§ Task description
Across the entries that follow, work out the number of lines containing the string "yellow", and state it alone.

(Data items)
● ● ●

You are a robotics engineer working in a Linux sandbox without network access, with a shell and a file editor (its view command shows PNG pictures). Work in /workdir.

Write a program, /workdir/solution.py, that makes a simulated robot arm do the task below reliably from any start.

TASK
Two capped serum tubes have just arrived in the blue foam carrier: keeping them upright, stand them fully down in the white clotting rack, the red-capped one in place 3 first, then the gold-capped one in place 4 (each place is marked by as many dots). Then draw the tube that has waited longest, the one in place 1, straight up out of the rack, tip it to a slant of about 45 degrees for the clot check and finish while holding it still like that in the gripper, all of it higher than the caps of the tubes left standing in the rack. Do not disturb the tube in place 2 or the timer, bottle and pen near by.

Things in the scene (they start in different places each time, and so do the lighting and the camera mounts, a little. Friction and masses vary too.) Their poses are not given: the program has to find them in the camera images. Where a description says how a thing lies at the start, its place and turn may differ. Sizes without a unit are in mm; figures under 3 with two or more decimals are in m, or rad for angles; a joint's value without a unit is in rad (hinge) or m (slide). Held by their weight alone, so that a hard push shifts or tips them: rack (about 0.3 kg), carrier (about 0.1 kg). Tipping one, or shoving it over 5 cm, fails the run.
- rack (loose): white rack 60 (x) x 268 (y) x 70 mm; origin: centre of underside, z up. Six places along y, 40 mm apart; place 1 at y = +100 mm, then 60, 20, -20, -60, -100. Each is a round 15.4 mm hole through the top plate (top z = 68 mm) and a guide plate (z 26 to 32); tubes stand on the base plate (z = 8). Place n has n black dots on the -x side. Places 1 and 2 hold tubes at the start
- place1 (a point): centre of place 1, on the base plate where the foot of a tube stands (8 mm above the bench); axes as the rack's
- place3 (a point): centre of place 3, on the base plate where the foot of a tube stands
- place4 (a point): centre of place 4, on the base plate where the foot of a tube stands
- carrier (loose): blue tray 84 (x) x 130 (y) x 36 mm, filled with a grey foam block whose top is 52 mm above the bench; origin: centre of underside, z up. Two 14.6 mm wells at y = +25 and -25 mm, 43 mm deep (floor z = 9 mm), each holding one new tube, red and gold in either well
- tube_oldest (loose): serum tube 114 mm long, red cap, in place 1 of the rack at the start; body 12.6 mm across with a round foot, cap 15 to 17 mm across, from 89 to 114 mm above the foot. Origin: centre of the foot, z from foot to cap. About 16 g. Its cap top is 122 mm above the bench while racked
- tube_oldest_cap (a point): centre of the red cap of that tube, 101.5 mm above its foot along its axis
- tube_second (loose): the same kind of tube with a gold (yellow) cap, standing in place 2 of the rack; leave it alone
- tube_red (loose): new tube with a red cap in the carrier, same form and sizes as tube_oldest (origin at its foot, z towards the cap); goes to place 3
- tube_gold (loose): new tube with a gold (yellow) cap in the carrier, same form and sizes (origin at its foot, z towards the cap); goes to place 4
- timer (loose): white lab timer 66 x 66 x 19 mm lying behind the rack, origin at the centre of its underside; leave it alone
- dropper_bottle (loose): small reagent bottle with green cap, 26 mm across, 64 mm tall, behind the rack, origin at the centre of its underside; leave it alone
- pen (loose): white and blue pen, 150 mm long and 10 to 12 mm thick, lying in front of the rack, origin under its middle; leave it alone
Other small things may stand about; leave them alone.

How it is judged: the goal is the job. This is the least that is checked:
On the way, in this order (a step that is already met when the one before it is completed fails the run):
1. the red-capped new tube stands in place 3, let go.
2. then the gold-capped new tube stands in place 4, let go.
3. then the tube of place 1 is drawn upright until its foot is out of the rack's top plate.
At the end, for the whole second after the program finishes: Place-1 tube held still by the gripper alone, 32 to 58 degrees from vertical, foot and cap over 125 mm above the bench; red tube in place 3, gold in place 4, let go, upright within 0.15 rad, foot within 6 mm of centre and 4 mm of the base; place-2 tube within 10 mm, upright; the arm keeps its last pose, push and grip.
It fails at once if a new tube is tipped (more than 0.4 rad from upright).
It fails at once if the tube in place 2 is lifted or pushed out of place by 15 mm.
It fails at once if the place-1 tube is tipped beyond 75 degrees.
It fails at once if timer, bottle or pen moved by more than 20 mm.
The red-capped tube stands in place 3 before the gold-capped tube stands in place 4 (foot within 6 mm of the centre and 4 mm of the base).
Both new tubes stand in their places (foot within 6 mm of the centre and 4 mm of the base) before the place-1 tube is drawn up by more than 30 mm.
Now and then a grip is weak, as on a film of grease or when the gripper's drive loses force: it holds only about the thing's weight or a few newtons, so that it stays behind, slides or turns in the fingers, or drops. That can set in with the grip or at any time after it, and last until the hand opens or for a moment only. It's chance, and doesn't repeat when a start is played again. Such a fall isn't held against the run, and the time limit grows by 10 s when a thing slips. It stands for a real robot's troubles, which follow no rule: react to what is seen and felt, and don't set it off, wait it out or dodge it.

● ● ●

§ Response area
2